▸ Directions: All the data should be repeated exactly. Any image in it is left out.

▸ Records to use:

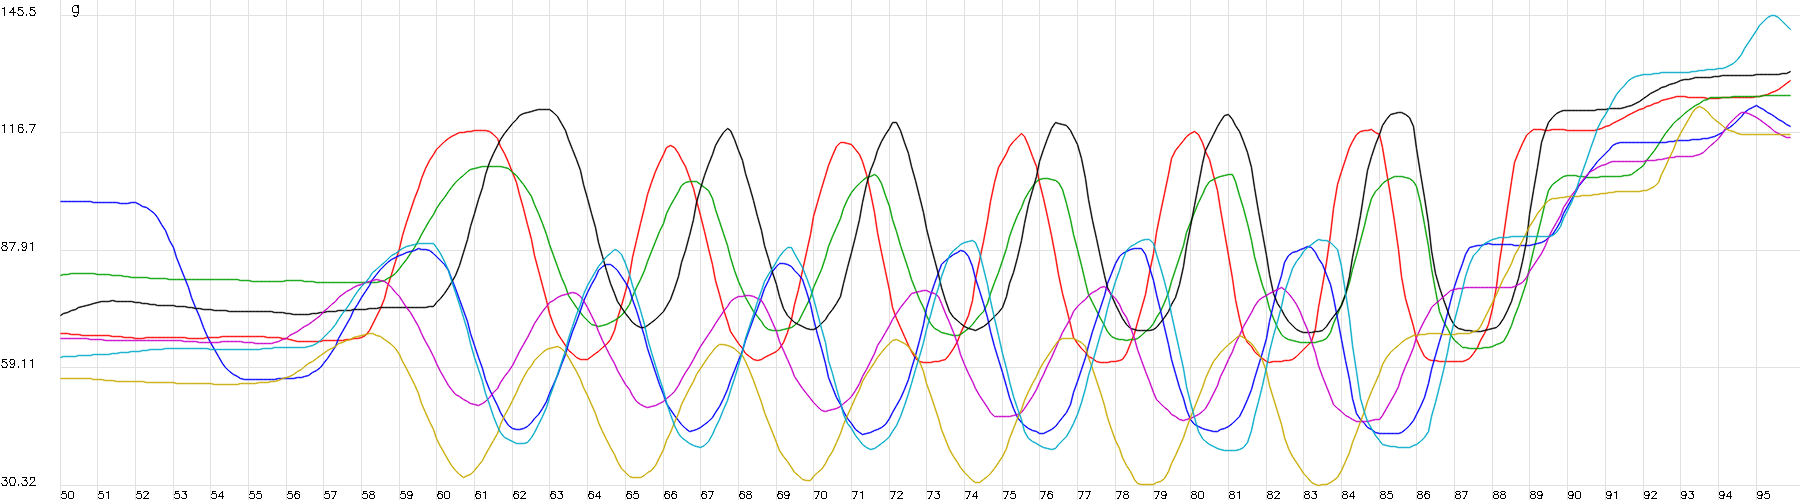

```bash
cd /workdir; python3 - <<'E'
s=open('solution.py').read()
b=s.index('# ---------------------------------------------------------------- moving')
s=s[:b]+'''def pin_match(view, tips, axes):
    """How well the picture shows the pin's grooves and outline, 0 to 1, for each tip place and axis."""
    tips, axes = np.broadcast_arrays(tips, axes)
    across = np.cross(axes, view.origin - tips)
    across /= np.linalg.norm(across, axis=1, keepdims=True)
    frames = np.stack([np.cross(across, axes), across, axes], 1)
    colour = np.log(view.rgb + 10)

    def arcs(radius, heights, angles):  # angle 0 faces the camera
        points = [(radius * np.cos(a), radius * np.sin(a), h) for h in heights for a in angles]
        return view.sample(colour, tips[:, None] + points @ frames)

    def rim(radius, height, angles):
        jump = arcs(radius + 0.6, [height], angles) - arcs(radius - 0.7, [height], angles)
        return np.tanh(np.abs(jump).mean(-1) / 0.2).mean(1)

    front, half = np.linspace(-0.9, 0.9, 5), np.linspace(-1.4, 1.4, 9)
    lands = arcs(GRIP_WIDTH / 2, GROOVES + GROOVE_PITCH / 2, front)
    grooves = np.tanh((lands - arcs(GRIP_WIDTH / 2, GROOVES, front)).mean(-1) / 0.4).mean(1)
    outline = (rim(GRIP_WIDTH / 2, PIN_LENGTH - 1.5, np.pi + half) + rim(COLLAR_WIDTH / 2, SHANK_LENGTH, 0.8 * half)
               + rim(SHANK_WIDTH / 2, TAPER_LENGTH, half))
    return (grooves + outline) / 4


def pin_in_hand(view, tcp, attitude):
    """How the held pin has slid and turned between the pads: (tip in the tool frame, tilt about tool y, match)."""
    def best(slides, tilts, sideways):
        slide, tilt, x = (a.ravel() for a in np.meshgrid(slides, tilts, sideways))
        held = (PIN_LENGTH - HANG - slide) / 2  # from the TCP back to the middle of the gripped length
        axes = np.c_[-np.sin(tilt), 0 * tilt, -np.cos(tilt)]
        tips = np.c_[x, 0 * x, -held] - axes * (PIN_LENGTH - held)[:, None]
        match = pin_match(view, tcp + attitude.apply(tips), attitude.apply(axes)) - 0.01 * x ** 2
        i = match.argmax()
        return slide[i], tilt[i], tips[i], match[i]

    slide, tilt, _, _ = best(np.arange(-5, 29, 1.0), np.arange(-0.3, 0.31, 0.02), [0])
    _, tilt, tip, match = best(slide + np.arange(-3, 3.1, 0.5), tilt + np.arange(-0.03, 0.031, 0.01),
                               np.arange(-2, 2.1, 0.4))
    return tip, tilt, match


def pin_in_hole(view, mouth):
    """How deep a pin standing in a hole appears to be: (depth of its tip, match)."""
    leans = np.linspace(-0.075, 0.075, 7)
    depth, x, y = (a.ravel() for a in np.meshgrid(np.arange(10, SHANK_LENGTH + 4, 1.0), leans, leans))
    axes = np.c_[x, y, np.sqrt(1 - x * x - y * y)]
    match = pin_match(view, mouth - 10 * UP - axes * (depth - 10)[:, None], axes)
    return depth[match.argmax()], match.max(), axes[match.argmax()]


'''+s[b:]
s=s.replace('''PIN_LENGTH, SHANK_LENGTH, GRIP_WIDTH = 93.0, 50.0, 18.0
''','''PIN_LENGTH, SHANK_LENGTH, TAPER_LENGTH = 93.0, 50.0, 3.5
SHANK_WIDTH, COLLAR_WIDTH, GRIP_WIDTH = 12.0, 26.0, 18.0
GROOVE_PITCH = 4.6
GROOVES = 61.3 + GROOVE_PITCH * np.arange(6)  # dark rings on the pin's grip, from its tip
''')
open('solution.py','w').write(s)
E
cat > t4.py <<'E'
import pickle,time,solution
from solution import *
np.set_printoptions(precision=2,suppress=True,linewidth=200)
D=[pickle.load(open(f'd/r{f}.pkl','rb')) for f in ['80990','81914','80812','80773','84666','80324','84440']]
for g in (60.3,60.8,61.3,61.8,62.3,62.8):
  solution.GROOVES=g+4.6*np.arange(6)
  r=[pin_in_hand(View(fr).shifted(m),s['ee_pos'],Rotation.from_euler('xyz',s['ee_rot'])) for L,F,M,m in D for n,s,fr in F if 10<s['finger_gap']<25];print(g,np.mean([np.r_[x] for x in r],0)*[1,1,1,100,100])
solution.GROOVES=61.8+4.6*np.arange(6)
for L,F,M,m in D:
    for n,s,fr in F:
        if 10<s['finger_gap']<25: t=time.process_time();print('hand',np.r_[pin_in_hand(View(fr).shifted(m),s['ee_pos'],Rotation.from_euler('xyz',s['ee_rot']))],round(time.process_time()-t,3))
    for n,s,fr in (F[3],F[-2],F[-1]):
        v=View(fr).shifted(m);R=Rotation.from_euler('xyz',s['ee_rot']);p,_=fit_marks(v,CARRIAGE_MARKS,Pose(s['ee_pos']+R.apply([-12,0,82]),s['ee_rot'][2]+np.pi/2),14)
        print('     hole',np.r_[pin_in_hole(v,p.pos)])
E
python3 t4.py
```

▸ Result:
```bash
cd /workdir; python3 - <<'E'
s=open('solution.py').read()
b=s.index('# ---------------------------------------------------------------- moving')
s=s[:b]+'''def pin_match(view, tips, axes):
    """How well the picture shows the pin's grooves and outline, 0 to 1, for each tip place and axis."""
    tips, axes = np.broadcast_arrays(tips, axes)
    across = np.cross(axes, view.origin - tips)
    across /= np.linalg.norm(across, axis=1, keepdims=True)
    frames = np.stack([np.cross(across, axes), across, axes], 1)
    colour = np.log(view.rgb + 10)

    def arcs(radius, heights, angles):  # angle 0 faces the camera
        points = [(radius * np.cos(a), radius * np.sin(a), h) for h in heights for a in angles]
        return view.sample(colour, tips[:, None] + points @ frames)

    def rim(radius, height, angles):
        jump = arcs(radius + 0.6, [height], angles) - arcs(radius - 0.7, [height], angles)
        return np.tanh(np.abs(jump).mean(-1) / 0.2).mean(1)

    front, half = np.linspace(-0.9, 0.9, 5), np.linspace(-1.4, 1.4, 9)
    lands = arcs(GRIP_WIDTH / 2, GROOVES + GROOVE_PITCH / 2, front)
    grooves = np.tanh((lands - arcs(GRIP_WIDTH / 2, GROOVES, front)).mean(-1) / 0.4).mean(1)
    outline = (rim(GRIP_WIDTH / 2, PIN_LENGTH - 1.5, np.pi + half) + rim(COLLAR_WIDTH / 2, SHANK_LENGTH, 0.8 * half)
               + rim(SHANK_WIDTH / 2, TAPER_LENGTH, half))
    return (grooves + outline) / 4


def pin_in_hand(view, tcp, attitude):
    """How the held pin has slid and turned between the pads: (tip in the tool frame, tilt about tool y, match)."""
    def best(slides, tilts, sideways):
        slide, tilt, x = (a.ravel() for a in np.meshgrid(slides, tilts, sideways))
        held = (PIN_LENGTH - HANG - slide) / 2  # from the TCP back to the middle of the gripped length
        axes = np.c_[-np.sin(tilt), 0 * tilt, -np.cos(tilt)]
        tips = np.c_[x, 0 * x, -held] - axes * (PIN_LENGTH - held)[:, None]
        match = pin_match(view, tcp + attitude.apply(tips), attitude.apply(axes)) - 0.01 * x ** 2
        i = match.argmax()
        return slide[i], tilt[i], tips[i], match[i]

    slide, tilt, _, _ = best(np.arange(-5, 29, 1.0), np.arange(-0.3, 0.31, 0.02), [0])
    _, tilt, tip, match = best(slide + np.arange(-3, 3.1, 0.5), tilt + np.arange(-0.03, 0.031, 0.01),
                               np.arange(-2, 2.1, 0.4))
    return tip, tilt, match


def pin_in_hole(view, mouth):
    """How deep a pin standing in a hole appears to be: (depth of its tip, match)."""
    leans = np.linspace(-0.075, 0.075, 7)
    depth, x, y = (a.ravel() for a in np.meshgrid(np.arange(10, SHANK_LENGTH + 4, 1.0), leans, leans))
    axes = np.c_[x, y, np.sqrt(1 - x * x - y * y)]
    match = pin_match(view, mouth - 10 * UP - axes * (depth - 10)[:, None], axes)
    return depth[match.argmax()], match.max(), axes[match.argmax()]


'''+s[b:]
s=s.replace('''PIN_LENGTH, SHANK_LENGTH, GRIP_WIDTH = 93.0, 50.0, 18.0
''','''PIN_LENGTH, SHANK_LENGTH, TAPER_LENGTH = 93.0, 50.0, 3.5
SHANK_WIDTH, COLLAR_WIDTH, GRIP_WIDTH = 12.0, 26.0, 18.0
GROOVE_PITCH = 4.6
GROOVES = 61.3 + GROOVE_PITCH * np.arange(6)  # dark rings on the pin's grip, from its tip
''')
open('solution.py','w').write(s)
E
cat > t4.py <<'E'
import pickle,time,solution
from solution import *
np.set_printoptions(precision=2,suppress=True,linewidth=200)
D=[pickle.load(open(f'd/r{f}.pkl','rb')) for f in ['80990','81914','80812','80773','84666','80324','84440']]
for g in (60.3,60.8,61.3,61.8,62.3,62.8):
  solution.GROOVES=g+4.6*np.arange(6)
  r=[pin_in_hand(View(fr).shifted(m),s['ee_pos'],Rotation.from_euler('xyz',s['ee_rot'])) for L,F,M,m in D for n,s,fr in F if 10<s['finger_gap']<25];print(g,np.mean([np.r_[x] for x in r],0)*[1,1,1,100,100])
solution.GROOVES=61.8+4.6*np.arange(6)
for L,F,M,m in D:
    for n,s,fr in F:
        if 10<s['finger_gap']<25: t=time.process_time();print('hand',np.r_[pin_in_hand(View(fr).shifted(m),s['ee_pos'],Rotation.from_euler('xyz',s['ee_rot']))],round(time.process_time()-t,3))
    for n,s,fr in (F[3],F[-2],F[-1]):
        v=View(fr).shifted(m);R=Rotation.from_euler('xyz',s['ee_rot']);p,_=fit_marks(v,CARRIAGE_MARKS,Pose(s['ee_pos']+R.apply([-12,0,82]),s['ee_rot'][2]+np.pi/2),14)
        print('     hole',np.r_[pin_in_hole(v,p.pos)])
E
python3 t4.py
```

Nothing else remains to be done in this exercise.